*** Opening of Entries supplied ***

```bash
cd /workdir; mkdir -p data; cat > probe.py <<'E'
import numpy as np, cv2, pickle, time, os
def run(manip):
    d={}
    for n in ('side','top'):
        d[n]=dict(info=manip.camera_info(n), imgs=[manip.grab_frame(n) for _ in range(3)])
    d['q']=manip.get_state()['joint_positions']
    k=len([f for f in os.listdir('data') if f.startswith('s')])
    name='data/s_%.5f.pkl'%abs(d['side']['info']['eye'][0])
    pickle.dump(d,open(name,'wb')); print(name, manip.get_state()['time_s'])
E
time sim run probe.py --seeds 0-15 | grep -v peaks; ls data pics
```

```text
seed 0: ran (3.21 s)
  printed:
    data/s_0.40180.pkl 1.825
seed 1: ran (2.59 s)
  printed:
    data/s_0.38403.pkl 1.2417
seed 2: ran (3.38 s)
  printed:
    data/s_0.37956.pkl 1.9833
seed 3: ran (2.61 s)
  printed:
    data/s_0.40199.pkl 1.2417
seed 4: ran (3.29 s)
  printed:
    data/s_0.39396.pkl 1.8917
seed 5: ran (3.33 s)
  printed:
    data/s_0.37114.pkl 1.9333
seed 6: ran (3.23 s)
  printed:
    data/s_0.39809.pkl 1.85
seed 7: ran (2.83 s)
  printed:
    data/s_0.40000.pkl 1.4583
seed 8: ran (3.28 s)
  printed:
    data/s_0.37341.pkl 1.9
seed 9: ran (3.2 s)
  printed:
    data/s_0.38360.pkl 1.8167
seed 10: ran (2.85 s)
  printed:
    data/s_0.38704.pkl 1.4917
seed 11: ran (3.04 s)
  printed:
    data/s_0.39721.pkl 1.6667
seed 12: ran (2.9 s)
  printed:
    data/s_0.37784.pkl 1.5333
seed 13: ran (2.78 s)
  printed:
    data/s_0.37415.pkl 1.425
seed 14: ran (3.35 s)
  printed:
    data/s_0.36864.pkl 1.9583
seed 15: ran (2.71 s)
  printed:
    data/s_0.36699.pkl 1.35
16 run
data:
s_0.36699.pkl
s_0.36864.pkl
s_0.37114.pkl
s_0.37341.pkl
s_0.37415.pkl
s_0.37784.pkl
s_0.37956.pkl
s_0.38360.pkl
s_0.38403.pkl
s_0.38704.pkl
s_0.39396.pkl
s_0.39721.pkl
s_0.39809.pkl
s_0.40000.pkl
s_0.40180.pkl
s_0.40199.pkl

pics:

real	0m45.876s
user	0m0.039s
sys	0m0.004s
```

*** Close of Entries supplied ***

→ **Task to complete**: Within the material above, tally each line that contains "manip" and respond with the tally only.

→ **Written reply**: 4